My situation is as follows. I have a whole bunch of data that I need to fit, which tends to look like this picture:
As can be seen, there's three dips (resonances) and a whole bunch of noise around amplitude 1. Now, in order to fit this, it will be much easier if I only fit the resonances themselves; this means a whole lot less points will have to be evaluated. So what I'm trying to do is cut away the parts that I don't care about.

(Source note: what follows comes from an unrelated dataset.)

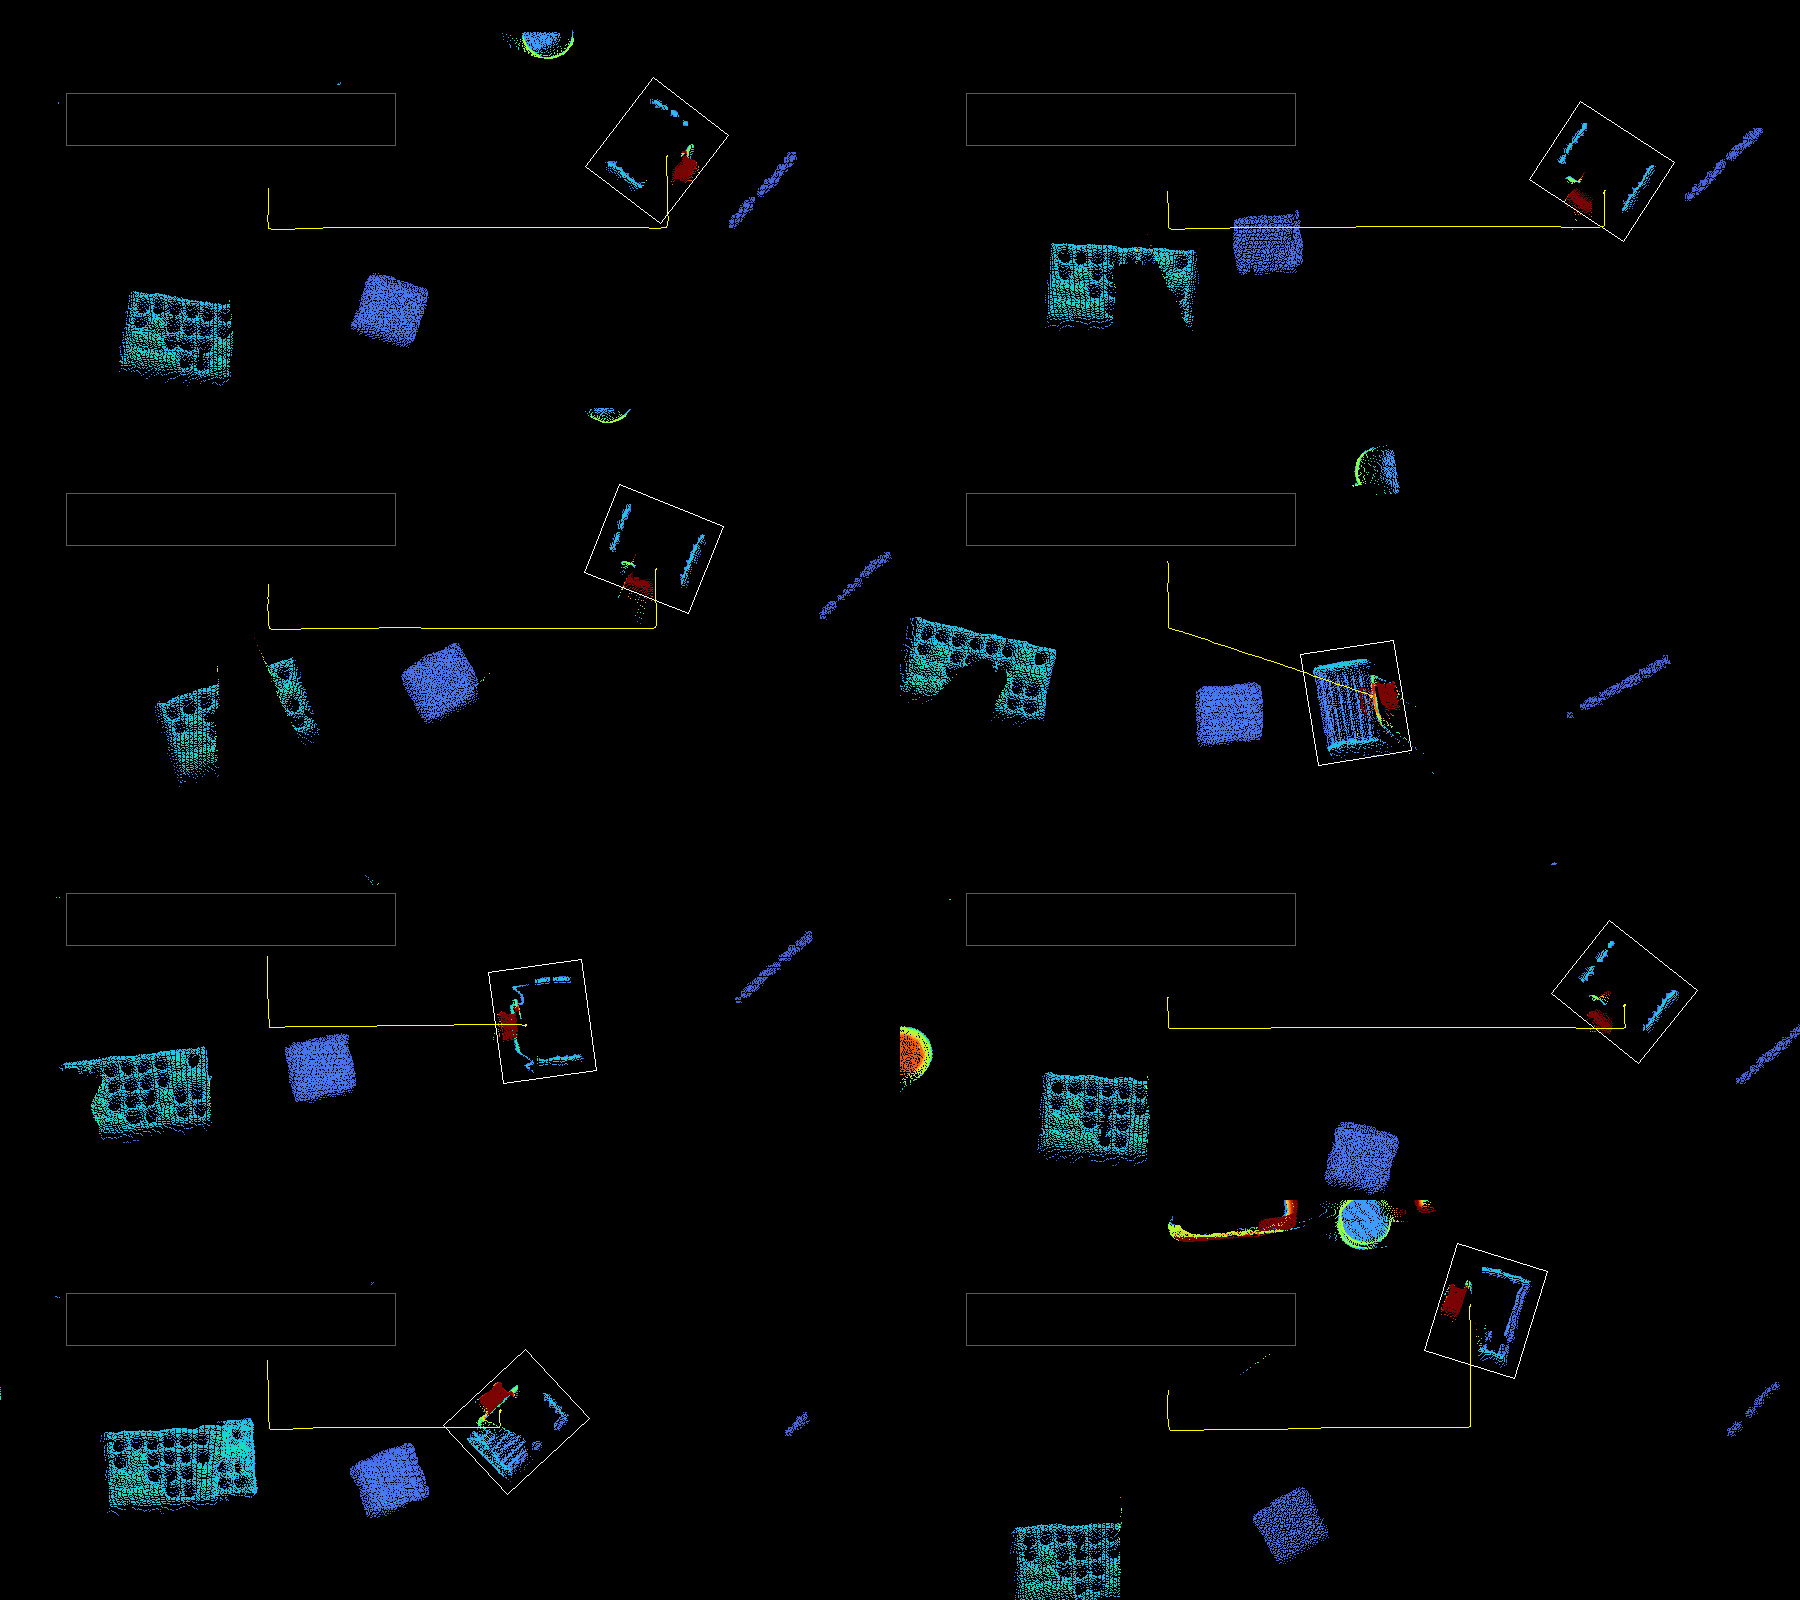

The first thing to do of course is find the resonances. I think this should be doable with FindPeaks (although it does seem as if this literally only works for peaks, so I suppose I'd have to use 1 - the data points). The problem is here that I'm not sure how to go from there. What I do is the following:
I use FindPeaks for 1-Abs[s2]] (Abs[s2]] is the data), with gaussian blurring 0, minimum sharpness 0, and minimum peak height equal to X times the standard deviation of the dataset. (Or, well it's better to just take a piece from the beginning of the data and calculate the standard deviation here, but that's a detail). In the example here, if I use, say, X = 10, then it does find all three resonances.
However, it doesn't just find a single point, it finds a whole bunch of them around each actual resonance (they are all peaks to the function). So here's my first question; how do I adjust this to just pick out the actual lowest point for each of these resonances, instead of a whole bunch of points around each resonance? The function returns a list of x and y coordinates, so maybe I should somehow find some local minima's here again, but I don't see how really.
The next part of my question brings us closer to the title of the post, and that is cutting away the other data. So say that I've now found my three resonances; what I want to do is cut away all data around each one of them, leaving only N points to the left and right. What this N is I already know, but this depends on the specifics of the experiment from which I took the data, so that's not too important. Perhaps one could use the Table command? Say the first resonance is at x = 7.6, which is the 100th element of the vector. Then I could say that the new list is now Table[{f1[[n]],s2[[n]]},{n,100-N,100+N}]
. This would find it for the first resonance, and then maybe I can append this table with the lists from the other two resonances? But perhaps there is a much smarter way of doing this, in which case I'd be very happy to hear so.